His estimated net worth sits between £500,000 and £1 million as of 2025–2026. Some sources referencing the value of his Hoof Brocante business as an asset push the figure higher, toward £4 million, but the most consistently cited range is approximately £750,000 to £1 million. His wealth comes from thirty-plus years in the antiques trade, BBC television work, and the ongoing commercial operation of Hoof Brocante.

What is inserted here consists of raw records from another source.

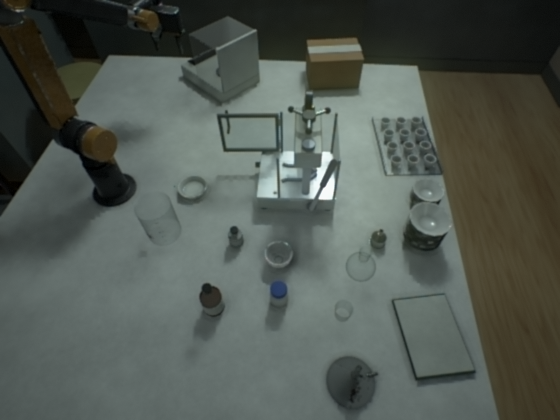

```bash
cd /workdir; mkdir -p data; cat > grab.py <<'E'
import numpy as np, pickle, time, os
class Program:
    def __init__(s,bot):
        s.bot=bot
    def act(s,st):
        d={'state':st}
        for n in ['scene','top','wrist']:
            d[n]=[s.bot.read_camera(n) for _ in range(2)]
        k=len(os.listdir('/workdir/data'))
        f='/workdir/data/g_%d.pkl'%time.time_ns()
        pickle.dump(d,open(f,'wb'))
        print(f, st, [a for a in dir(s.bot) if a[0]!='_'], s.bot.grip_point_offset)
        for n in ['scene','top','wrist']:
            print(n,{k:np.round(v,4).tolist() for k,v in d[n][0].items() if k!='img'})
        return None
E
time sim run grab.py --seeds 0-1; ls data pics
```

How did Adrian Higham make his money?
Primarily through buying and selling antiques, a career he has been building since the age of twenty-one. His specialization in French decorative antiques, sourced personally through trips to Normandy and French private markets, gives Hoof Brocante a distinct commercial advantage. BBC television appearance fees from The Bidding Room added to his income, as did antiques fairs and private sales conducted over three decades of trading.
What is Hoof Brocante?
It is Adrian Higham and Tara Franklin’s specialist antique business, located in two former buildings on a disused RAF base on the Romney Marshes, straddling the East Sussex and Kent border. The shop deals in French decorative antiques, vintage furniture, period art, antique textiles and linens, brocante, and selected vintage clothing. It is one of the more distinctive addresses in the British antiques trade.
Who is Adrian Higham’s wife?
His wife is Tara Franklin, a textile and vintage fabric specialist who is also his full business partner at Hoof Brocante. Tara organises the Penshurst Vintage and Antiques Fair and travels to France with Adrian to source stock. She is described as having been a constant source of support throughout his most difficult personal and medical periods, including a nine-month hospital stay.
What happened to Adrian Higham’s first wife?
She passed away in 2003. Adrian has never spoken about this loss in detail publicly, but multiple sources indicate that her death had a profound impact on his life, contributing to the severe weight struggles and health deterioration that followed in subsequent years.